Numa palestra no evento “Noites com Vampiros” (Caixa Cultural, Rio), com Júlio França e Júlio César Jeha, discutimos algumas dessas máscaras qe o vampiro usa, ou melhor dizendo rostos, porque o vampiro, sendo um mito, não tem existência física a não ser no rosto que dele enxergamos. O mito é um feixe de estímulos potentes, contraditórios, imperiosos. A experiência do mito é sempre única, intransferível, porque é a soma do estímulo (um livro, um filme, uma imagem, etc.) com a nossa resposta a ele.
O vampiro criado por Stoker acabou se encarnando num aristocrata da Europa Oriental, um trecho sempre problemático do império britânico, aquele “onde o sol nunca se punha”. A Transilvânia parece um local onde o sol nunca nasce, pelo menos na severa iconografia que o livro de Stoker inspirou. É um lugar atrasado onde se acreditam em bruxas, maus-olhados e feiticeiros. Já a Inglaterra era a Inglaterra de Allain Quatermain, Sherlock Holmes, a Inglaterra hoje romantizada e até desmedulizada numa parte do Steampunk, que esquece o lado cruel daquele processo todo, um “Casa Grande & Senzala” muito mais brutal. A Inglaterra onde o Conde Drácula surge como um aristocrata cada vez (no cinema) mais sofisticado, mais byroniano, mais baronial, mais carismático e magnético, o nobre capaz de dar uma ordem com um simples olhar – a outro nobre.
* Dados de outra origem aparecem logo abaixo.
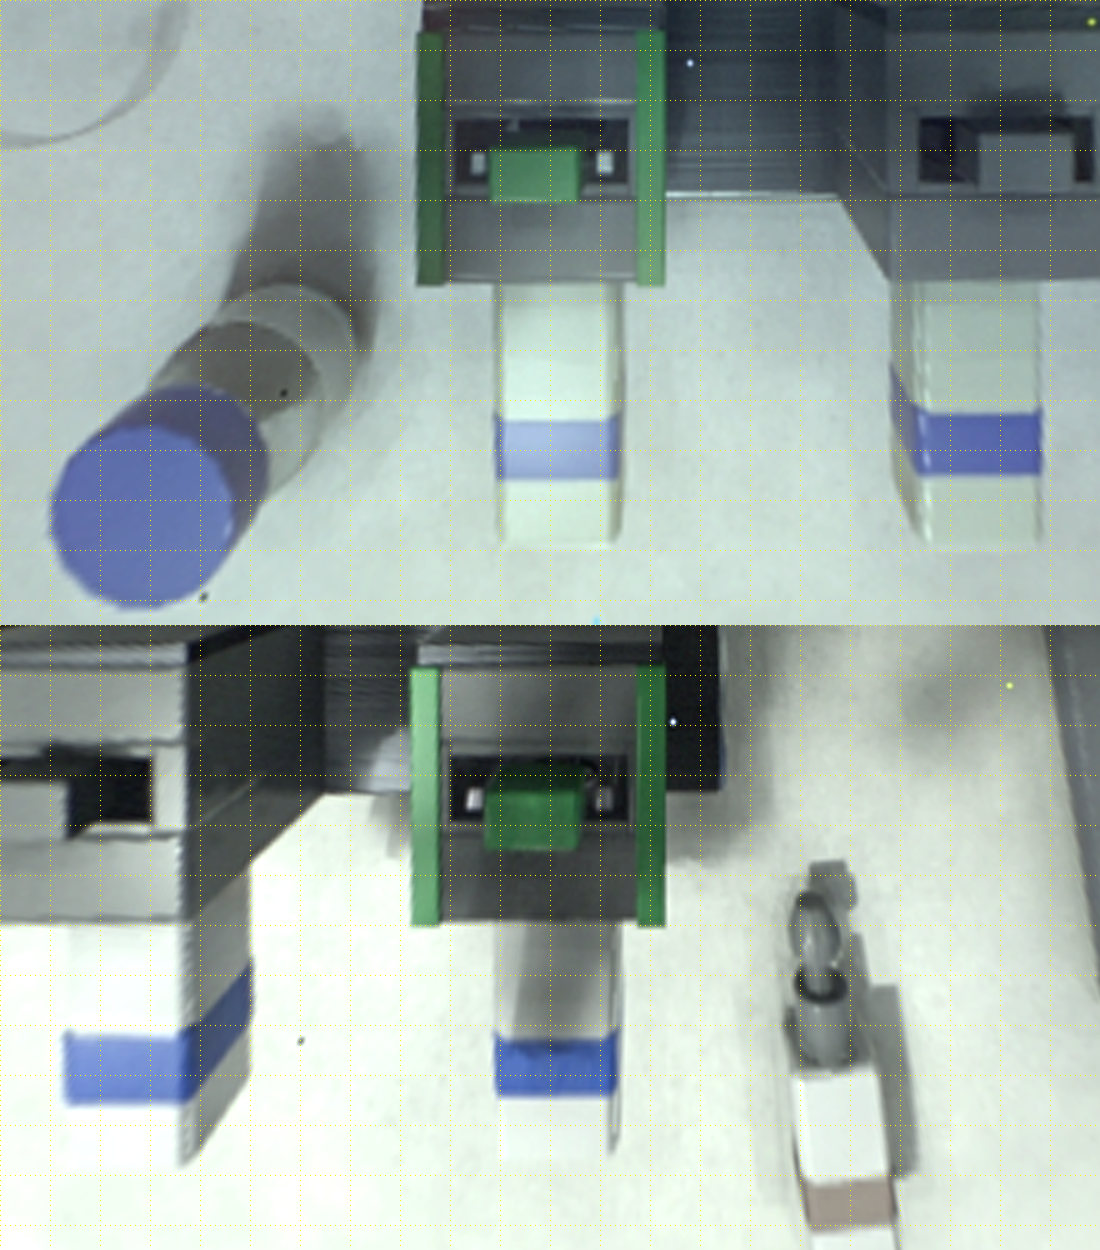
É mais simples dizer que o poder de Drácula é o poder que a Europa já teve e com o qual sonha, com seu Impossível Retorno. Mas numa sociedade cada vez menos aristocrática e mais propensa a mitologizar o aristocrático, Drácula tem o poder e o carisma do patrão cruel visto pelos olhos do escravo agradecido. É a versão masculina da Ayesha de H. Rider Haggard: Aquela A Quem Devemos Obediência. O cavalheiro de olhar penetrante, o herói byroniano diante de quem todos se curvam, e se curvam com gratidão e maravilhamento.